OP's points regards technology advances are spot-on, too. I have had to "re-invent" myself about every 18 months for the 9 years I've been doing Internet stuff. Hell, I'm signing up for more classes NOW - and I've been programming for 30 yrs and doing work in the Internet world since before the WWW even existed - and I was a dedicated user of Mosaic before there was a ripoff of the code called Nutscrape. Taxpayers have paid for this and SCO and Linux and a host of other computer system products. Gates at least bought DOS from Tom Green at Seattle Computing, although $50K smacks of the $24 in beads for Manhatten Island, nowadays, heh. Sorry for the O/T, but everyone should see the PBS documentary Triumph of the Nerds at least once. I can post the transcript of the show if anyone wants to read it.

What Col Peters contends is pretty obvious, on the whole. Haves vs have-nots is the historical us vs them equation - and without a ton of additional depth and current-day implications, with a healthy pile of researched footnotes, is less than one would expect to have passed peer review. Is there something missing, here? One would think so.

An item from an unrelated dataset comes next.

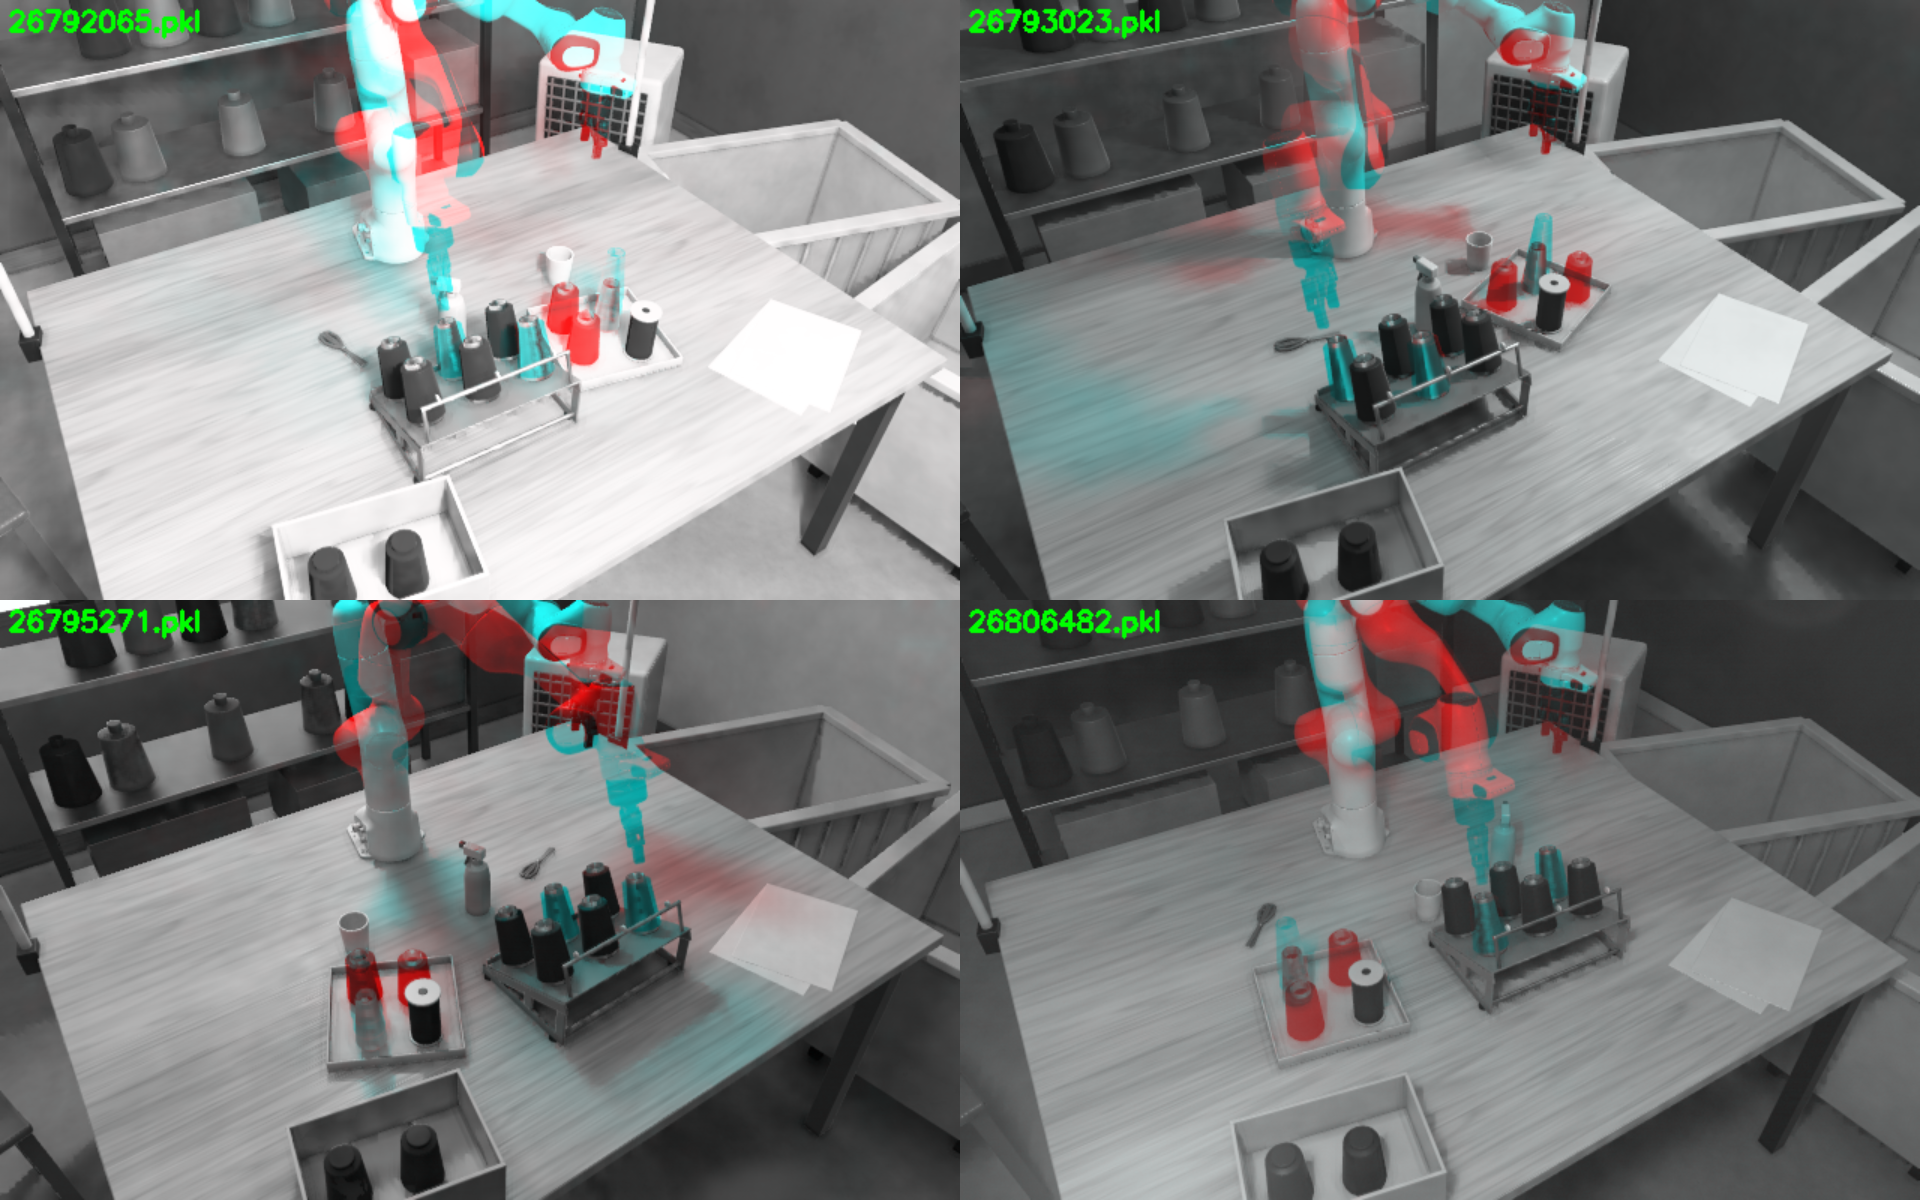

Though the "authoritative" sources decry the statement that we are in a "clash of civilizations", I am unable to buy their logic. Indeed, the religious indoctrination of 1/5th of the world's population (to use the popular numbers) being hijacked by the Wahhabi "extremists", effectively unopposed by the mythological moderates, with the clearly stated aim of destroying all other ideologies -- well, heh, that makes it clear to me that it is, indeed, correct to characterize it as a clash of civilizations. Nothing less fits.

And I see no references to the apocalyptic-level end that becomes inevitable when the implacable wave of zealots, by acquiring and bending our technology to their ends, forces the hand of civilization to defend itself from annihilation.

What he DOES get dead-right is:
"We will win militarily whenever we have the guts for it."
Posted by: .com   2004-3-17 5:40:36 PM  

#3  LOTS of problems with Col. Peters' assumptions, if that's who really wrote this. First, it's extremely simplistic. The typical War College article covers about 3500 words (this is under 1000), has dozens of footnotes, and contains at least two major references. It also has to meet peer review. This is one man's opinion, period. Doesn't matter who the man is, it's still JUST opinion.

Col. Peters leaves out several cogent points:
1:) Information technology is expanding at a rate that could never have been imagined in the 1980's. Today's military is linked on the battlefield, and the rest of the world is linked in every other environment. People that ten years ago had little access to computers are daily users today. The number of people using computers on a regular basis is ten times the estimate of only five years ago.
2:) Computer technology has expanded so rapidly, and so strongly, that computers are no longer ONLY a "textual" media, but include audio, video, and other compbinations only a few were dreaming of in the 1990s.
3:) Nothing is "static". Today's allies may be tomorrow's adversaries - on the battlefield, in the marketplace, politically, or in some other arena.
4:) Finally, I doubt Col. Peters or any of his contemporaries were ready for the explosive nature of religious controversy in today's society, from militant Islam to slinking Christianity, to the degradation of western culture by such phenomenas as "gay marriage", "gay bishops", and the surrender culture of Old Europe.

All things change, and usually in the way least expected. Murphy's Third Law of Disaster
Posted by: Old Patriot   2004-3-17 2:56:16 PM  

#2  There will be no peace. At any given moment for the rest of our lifetimes, there will be multiple conflicts in mutating forms around the globe. Violent conflict will dominate the headlines, but cultural and economic struggles will be steadier and ultimately more decisive.

In other words, everything's back to the pre-Cold War norm.
Posted by: Robert Crawford   2004-3-17 2:49:25 PM  

#1  Will this effect cause some Internet dabblers to post incoherent statements and poorly constructed poetry while claiming irrelevant restaurateuring expertise on a Warblog?